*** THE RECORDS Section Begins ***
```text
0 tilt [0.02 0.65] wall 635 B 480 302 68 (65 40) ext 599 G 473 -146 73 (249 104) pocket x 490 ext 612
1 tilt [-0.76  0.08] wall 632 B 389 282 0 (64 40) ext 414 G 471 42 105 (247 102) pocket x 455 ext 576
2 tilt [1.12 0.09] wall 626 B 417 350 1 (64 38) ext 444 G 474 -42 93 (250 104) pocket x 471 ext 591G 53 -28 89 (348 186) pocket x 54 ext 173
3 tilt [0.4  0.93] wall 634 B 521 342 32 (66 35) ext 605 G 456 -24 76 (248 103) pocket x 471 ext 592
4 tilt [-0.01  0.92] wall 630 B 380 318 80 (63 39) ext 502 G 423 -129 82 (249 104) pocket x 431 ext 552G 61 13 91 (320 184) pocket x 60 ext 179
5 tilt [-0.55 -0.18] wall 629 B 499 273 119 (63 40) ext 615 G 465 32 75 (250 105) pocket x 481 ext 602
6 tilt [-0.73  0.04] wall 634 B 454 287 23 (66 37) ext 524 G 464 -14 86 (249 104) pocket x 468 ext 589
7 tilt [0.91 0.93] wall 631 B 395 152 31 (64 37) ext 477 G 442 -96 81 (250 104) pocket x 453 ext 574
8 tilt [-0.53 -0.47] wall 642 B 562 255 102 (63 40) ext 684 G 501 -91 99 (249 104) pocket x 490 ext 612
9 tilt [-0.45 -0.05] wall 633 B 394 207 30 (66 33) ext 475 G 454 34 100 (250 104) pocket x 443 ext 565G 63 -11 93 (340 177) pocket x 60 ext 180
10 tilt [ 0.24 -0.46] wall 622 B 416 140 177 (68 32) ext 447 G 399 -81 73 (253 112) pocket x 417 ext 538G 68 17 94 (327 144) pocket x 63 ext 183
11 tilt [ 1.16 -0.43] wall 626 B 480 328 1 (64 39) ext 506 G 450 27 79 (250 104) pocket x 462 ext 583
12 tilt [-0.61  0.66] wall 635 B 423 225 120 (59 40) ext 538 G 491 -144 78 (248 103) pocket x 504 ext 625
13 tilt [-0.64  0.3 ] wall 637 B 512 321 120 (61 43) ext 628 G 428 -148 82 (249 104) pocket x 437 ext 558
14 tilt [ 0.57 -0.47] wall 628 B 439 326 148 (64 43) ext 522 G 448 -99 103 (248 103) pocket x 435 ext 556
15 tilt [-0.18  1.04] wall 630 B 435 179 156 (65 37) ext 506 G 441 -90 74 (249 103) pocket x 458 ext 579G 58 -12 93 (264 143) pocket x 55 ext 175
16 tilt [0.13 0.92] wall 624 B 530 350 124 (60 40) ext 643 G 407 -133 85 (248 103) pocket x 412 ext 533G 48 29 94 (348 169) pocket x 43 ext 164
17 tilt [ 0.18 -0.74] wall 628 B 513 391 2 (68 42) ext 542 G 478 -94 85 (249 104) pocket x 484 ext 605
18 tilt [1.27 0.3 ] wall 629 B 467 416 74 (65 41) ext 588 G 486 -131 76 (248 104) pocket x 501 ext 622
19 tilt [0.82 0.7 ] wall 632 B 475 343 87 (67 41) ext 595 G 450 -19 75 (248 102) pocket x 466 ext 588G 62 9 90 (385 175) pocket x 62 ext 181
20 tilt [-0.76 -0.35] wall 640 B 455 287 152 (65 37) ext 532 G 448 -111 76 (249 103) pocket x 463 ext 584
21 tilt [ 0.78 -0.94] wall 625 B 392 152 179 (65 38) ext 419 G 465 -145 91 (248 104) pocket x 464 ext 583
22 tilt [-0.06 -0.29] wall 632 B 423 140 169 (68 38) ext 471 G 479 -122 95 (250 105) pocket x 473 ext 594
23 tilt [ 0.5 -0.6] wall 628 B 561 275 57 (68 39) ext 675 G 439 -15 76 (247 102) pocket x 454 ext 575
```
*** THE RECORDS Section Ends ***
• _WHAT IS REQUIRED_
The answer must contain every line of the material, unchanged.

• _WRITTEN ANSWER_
```text
0 tilt [0.02 0.65] wall 635 B 480 302 68 (65 40) ext 599 G 473 -146 73 (249 104) pocket x 490 ext 612
1 tilt [-0.76  0.08] wall 632 B 389 282 0 (64 40) ext 414 G 471 42 105 (247 102) pocket x 455 ext 576
2 tilt [1.12 0.09] wall 626 B 417 350 1 (64 38) ext 444 G 474 -42 93 (250 104) pocket x 471 ext 591G 53 -28 89 (348 186) pocket x 54 ext 173
3 tilt [0.4  0.93] wall 634 B 521 342 32 (66 35) ext 605 G 456 -24 76 (248 103) pocket x 471 ext 592
4 tilt [-0.01  0.92] wall 630 B 380 318 80 (63 39) ext 502 G 423 -129 82 (249 104) pocket x 431 ext 552G 61 13 91 (320 184) pocket x 60 ext 179
5 tilt [-0.55 -0.18] wall 629 B 499 273 119 (63 40) ext 615 G 465 32 75 (250 105) pocket x 481 ext 602
6 tilt [-0.73  0.04] wall 634 B 454 287 23 (66 37) ext 524 G 464 -14 86 (249 104) pocket x 468 ext 589
7 tilt [0.91 0.93] wall 631 B 395 152 31 (64 37) ext 477 G 442 -96 81 (250 104) pocket x 453 ext 574
8 tilt [-0.53 -0.47] wall 642 B 562 255 102 (63 40) ext 684 G 501 -91 99 (249 104) pocket x 490 ext 612
9 tilt [-0.45 -0.05] wall 633 B 394 207 30 (66 33) ext 475 G 454 34 100 (250 104) pocket x 443 ext 565G 63 -11 93 (340 177) pocket x 60 ext 180
10 tilt [ 0.24 -0.46] wall 622 B 416 140 177 (68 32) ext 447 G 399 -81 73 (253 112) pocket x 417 ext 538G 68 17 94 (327 144) pocket x 63 ext 183
11 tilt [ 1.16 -0.43] wall 626 B 480 328 1 (64 39) ext 506 G 450 27 79 (250 104) pocket x 462 ext 583
12 tilt [-0.61  0.66] wall 635 B 423 225 120 (59 40) ext 538 G 491 -144 78 (248 103) pocket x 504 ext 625
13 tilt [-0.64  0.3 ] wall 637 B 512 321 120 (61 43) ext 628 G 428 -148 82 (249 104) pocket x 437 ext 558
14 tilt [ 0.57 -0.47] wall 628 B 439 326 148 (64 43) ext 522 G 448 -99 103 (248 103) pocket x 435 ext 556
15 tilt [-0.18  1.04] wall 630 B 435 179 156 (65 37) ext 506 G 441 -90 74 (249 103) pocket x 458 ext 579G 58 -12 93 (264 143) pocket x 55 ext 175
16 tilt [0.13 0.92] wall 624 B 530 350 124 (60 40) ext 643 G 407 -133 85 (248 103) pocket x 412 ext 533G 48 29 94 (348 169) pocket x 43 ext 164
17 tilt [ 0.18 -0.74] wall 628 B 513 391 2 (68 42) ext 542 G 478 -94 85 (249 104) pocket x 484 ext 605
18 tilt [1.27 0.3 ] wall 629 B 467 416 74 (65 41) ext 588 G 486 -131 76 (248 104) pocket x 501 ext 622
19 tilt [0.82 0.7 ] wall 632 B 475 343 87 (67 41) ext 595 G 450 -19 75 (248 102) pocket x 466 ext 588G 62 9 90 (385 175) pocket x 62 ext 181
20 tilt [-0.76 -0.35] wall 640 B 455 287 152 (65 37) ext 532 G 448 -111 76 (249 103) pocket x 463 ext 584
21 tilt [ 0.78 -0.94] wall 625 B 392 152 179 (65 38) ext 419 G 465 -145 91 (248 104) pocket x 464 ext 583
22 tilt [-0.06 -0.29] wall 632 B 423 140 169 (68 38) ext 471 G 479 -122 95 (250 105) pocket x 473 ext 594
23 tilt [ 0.5 -0.6] wall 628 B 561 275 57 (68 39) ext 675 G 439 -15 76 (247 102) pocket x 454 ext 575
```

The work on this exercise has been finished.